L’offre d’un autre regard…
La plupart d’entre nous vivons dans la crainte de la pandémie, de ses effets sur notre société, sur nos vies, sur nos économies. Mais faut-il s’en satisfaire ?
Une émotion toute particulière, nouvelle et bouleversante, m’a touché le 4 avril dernier. Nous étions en plein confinement d’une première vague où nous découvrions, avec étonnement un virus dont nous ne connaissions finalement que le nom.

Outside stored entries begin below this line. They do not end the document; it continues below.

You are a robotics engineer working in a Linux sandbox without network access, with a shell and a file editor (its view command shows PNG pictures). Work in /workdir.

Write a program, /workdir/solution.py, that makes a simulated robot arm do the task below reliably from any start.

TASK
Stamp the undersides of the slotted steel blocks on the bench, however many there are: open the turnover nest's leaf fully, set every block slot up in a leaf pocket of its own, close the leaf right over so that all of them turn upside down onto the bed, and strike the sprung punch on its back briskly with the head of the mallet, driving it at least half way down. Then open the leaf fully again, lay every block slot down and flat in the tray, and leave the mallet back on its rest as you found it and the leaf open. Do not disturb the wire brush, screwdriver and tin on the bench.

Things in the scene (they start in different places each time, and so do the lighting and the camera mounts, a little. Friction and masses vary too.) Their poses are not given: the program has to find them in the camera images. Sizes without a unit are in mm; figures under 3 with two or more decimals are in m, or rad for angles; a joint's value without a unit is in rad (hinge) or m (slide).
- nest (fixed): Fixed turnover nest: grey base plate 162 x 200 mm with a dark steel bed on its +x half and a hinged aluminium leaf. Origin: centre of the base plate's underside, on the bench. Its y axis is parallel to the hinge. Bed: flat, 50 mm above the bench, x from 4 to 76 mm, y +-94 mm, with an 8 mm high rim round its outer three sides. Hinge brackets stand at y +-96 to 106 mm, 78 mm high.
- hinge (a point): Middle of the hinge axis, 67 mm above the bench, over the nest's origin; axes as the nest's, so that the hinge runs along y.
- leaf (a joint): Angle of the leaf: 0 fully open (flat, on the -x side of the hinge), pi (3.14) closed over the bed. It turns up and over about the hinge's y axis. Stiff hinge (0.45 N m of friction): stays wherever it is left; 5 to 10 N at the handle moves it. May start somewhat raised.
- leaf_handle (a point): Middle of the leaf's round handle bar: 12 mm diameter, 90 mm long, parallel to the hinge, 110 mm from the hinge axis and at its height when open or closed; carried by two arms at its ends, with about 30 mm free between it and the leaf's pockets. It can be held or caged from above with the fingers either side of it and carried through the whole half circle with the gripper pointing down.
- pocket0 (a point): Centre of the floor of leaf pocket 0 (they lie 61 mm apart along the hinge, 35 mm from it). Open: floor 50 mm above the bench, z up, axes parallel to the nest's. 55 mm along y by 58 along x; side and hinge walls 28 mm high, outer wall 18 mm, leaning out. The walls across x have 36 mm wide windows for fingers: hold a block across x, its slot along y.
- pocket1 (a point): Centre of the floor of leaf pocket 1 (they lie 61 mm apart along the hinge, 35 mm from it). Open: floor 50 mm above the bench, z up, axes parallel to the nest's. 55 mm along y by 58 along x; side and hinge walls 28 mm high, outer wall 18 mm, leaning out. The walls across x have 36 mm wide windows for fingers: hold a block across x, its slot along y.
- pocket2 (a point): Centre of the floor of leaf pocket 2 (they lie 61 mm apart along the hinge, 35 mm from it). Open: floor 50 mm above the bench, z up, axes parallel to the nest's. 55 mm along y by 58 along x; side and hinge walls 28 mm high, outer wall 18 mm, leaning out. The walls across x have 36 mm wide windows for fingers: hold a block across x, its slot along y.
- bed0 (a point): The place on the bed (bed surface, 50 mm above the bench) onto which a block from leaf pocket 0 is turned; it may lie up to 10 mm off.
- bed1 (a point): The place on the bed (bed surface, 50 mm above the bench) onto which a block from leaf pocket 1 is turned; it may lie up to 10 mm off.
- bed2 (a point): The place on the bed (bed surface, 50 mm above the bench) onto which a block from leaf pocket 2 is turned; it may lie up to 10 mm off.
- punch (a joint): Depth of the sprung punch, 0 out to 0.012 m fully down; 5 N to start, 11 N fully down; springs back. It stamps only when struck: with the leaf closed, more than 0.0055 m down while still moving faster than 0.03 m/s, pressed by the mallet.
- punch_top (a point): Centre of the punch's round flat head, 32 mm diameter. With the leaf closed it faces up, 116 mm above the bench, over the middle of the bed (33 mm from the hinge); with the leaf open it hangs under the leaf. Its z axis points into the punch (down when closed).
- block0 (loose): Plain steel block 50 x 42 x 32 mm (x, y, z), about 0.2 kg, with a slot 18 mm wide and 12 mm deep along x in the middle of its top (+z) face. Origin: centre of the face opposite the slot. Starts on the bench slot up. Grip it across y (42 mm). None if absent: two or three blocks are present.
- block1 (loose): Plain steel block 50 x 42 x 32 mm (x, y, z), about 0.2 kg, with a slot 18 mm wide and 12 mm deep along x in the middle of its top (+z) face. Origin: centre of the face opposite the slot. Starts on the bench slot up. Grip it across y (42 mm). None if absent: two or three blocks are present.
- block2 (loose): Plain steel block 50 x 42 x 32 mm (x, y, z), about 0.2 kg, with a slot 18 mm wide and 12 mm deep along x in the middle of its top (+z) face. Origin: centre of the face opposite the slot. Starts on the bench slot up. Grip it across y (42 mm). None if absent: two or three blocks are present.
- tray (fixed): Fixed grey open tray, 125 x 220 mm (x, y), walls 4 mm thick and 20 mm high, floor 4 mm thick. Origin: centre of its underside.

Ce jour-là, Lionel Baier, réalisateur suisse de cinéma, était interrogé dans le cadre du journal télévisé du soir de la chaîne nationale. Il se trouvait dans une rue vidée par les mesures de confinement, peu importe la ville. Interrogé sur les effets du confinement, il a eu ce propos : « Il y a quelque chose qui est étonnant, dont je pense qu’on a tous pu faire l’expérience et qui changera notre regard sur les villes que l’on traverse. « En référence à son métier de réalisateur, il ajoutait : « Les villes c’est un peu comme des films ; elles sont plus ou moins bien montées. C’est-à-dire qu’on voit plus ou moins comment leurs architectures fonctionnent et comment est-ce que l’urbanisme leur répond. Et en fait dans les villes qui sont désertes en ce moment, on peut vraiment assister au montage pur de ces villes et se poser des questions du comment elles sont agencées. […] Et peut-être qu’on aura un regard différent sur l’urbanisme maintenant qu’on aura vu la ville sans ses habitants, c’est-à-dire les bâtiments (sic, voulait-il parler des rues ?) sans les gens qui les traversent. […] Elles se dévoilent, nous parlent plus peut être, parce qu’elles ne sont pas en train d’être dans la séduction des gens qui les parcourent ; elles sont nues. Elles sont livrées à elles-mêmes, et donc ça les rend très affectées. »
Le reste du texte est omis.